The prompt for week 16 is storms. There is a stormy sea that several generations in my family have travelled through and often suffered seasickness. They had no choice - they could not avoid it, because they were travelling to or from the Dutch East Indies or Asia by sea.  

From the port of Amsterdam, the ship would travel via the Noordzee kanaal through the Locks of IJmuiden into the North Sea. From the Port of Rotterdam, the ship would exit via Hoek van Holland. She would then make her way through the English Channel and cross the Gulf of Biscay, which was notorious for its violent storms. The Bay of Biscay flanks the west coast of France and north coast of Spain and opens to the Atlantic Ocean. This wide area makes it so susceptible to the storms which prevail in winter.  In a calm sea this crossing would take just a day, but in rough heaving seas it could take several days. 
Map showing the sea route to Dutch East Indies taken by Nederland Line in red.
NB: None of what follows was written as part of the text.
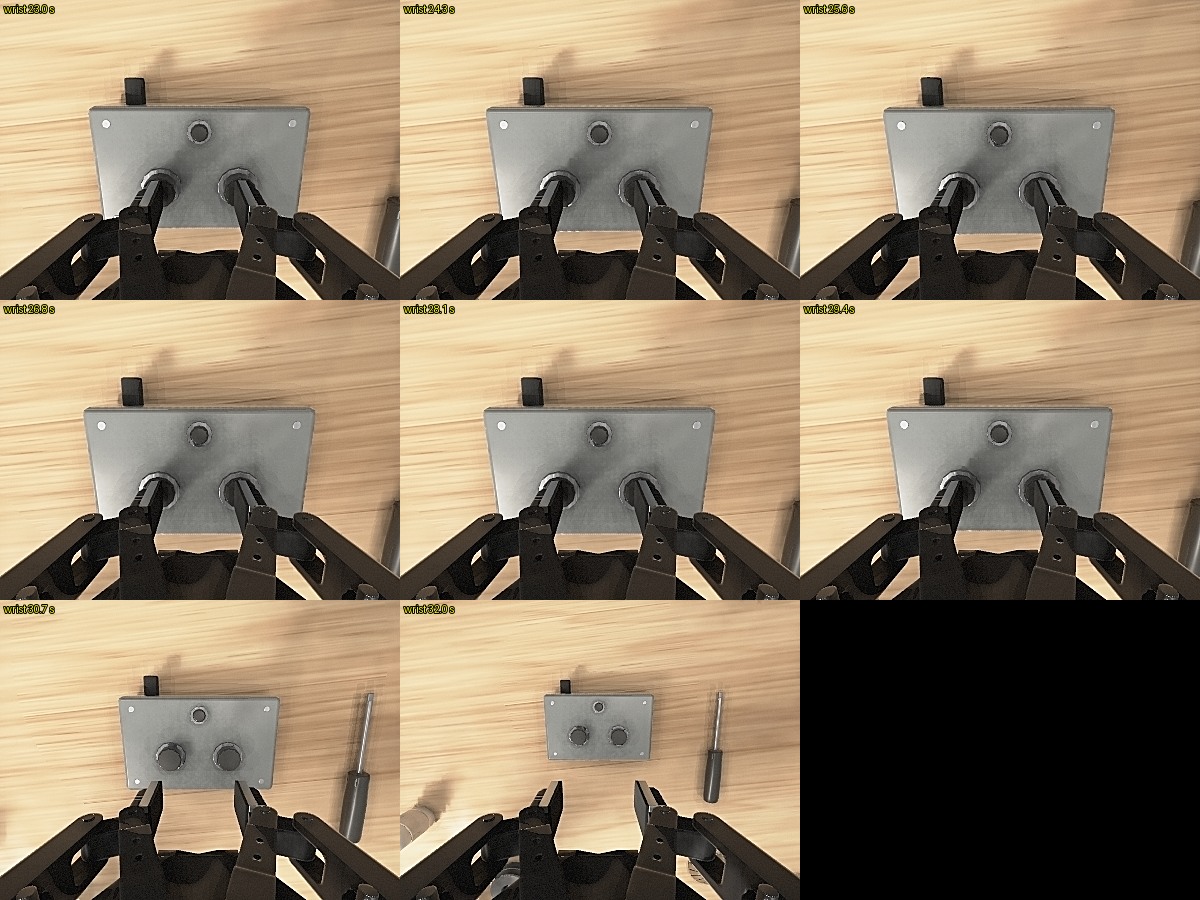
I made that journey as a child travelling with my family five times, first travelling from Calcutta to Amsterdam in 1953, then from Amsterdam to Singapore in 1954, then Singapore to Amsterdam in 1959, then again Singapore to Penang in 1960 and then back to Amsterdam in 1961. On that last trip, we went ashore in Genoa, Italy and took the train overland to Amsterdam, probably because my mother who always got so terribly sea sick, didn't want to make that crossing ever again. 
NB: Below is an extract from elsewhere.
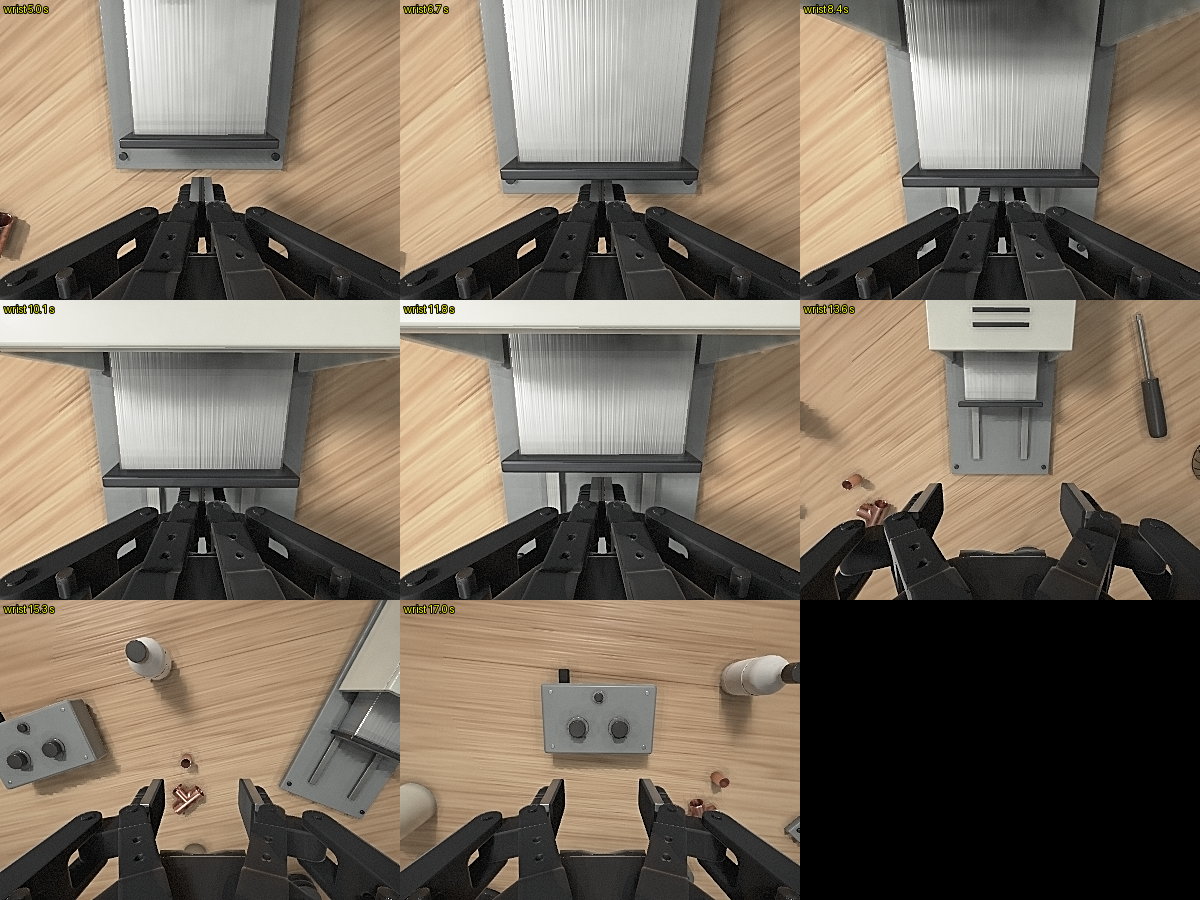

Meta looking out from her cabin

She might have also remembered that her mother Meta Peelen-Reith as a young bride, travelling to Java to get married, avoided the Bay of Biscay by taking the train from Luneburg, Germany to Genoa, where she boarded the ship Koningin Emma on 9th April 1914. The map and photos are from the album of her letters home to her parents.

The ship Koningin Emma being readied for the journey

Even if you didn't get seasick, like my father and I, it was hard work with the ship rolling and pitching. Getting back to your cabin was like climbing up a steep hill, while being thrown from side to side. The hand rails fixed to the walls now made sense. Everything that wasn't fixed would be rolling around. In the dining room the tables had raised edges, but the condiments still slid around and crashed to the floor. On one trip my parents had purchased oranges in Lissabon and had to hang them in the wardrobe to stop them from falling around the cabin.

Going back through the family tree I can trace several ancestors who made that trip - my great-great grandfather Reinier Scherius, my grandfather Rein Peelen, my grandparents Blomberg to name just a few. 

It was an iconic journey for us and also for many other Dutch with ties to Dutch East Indies.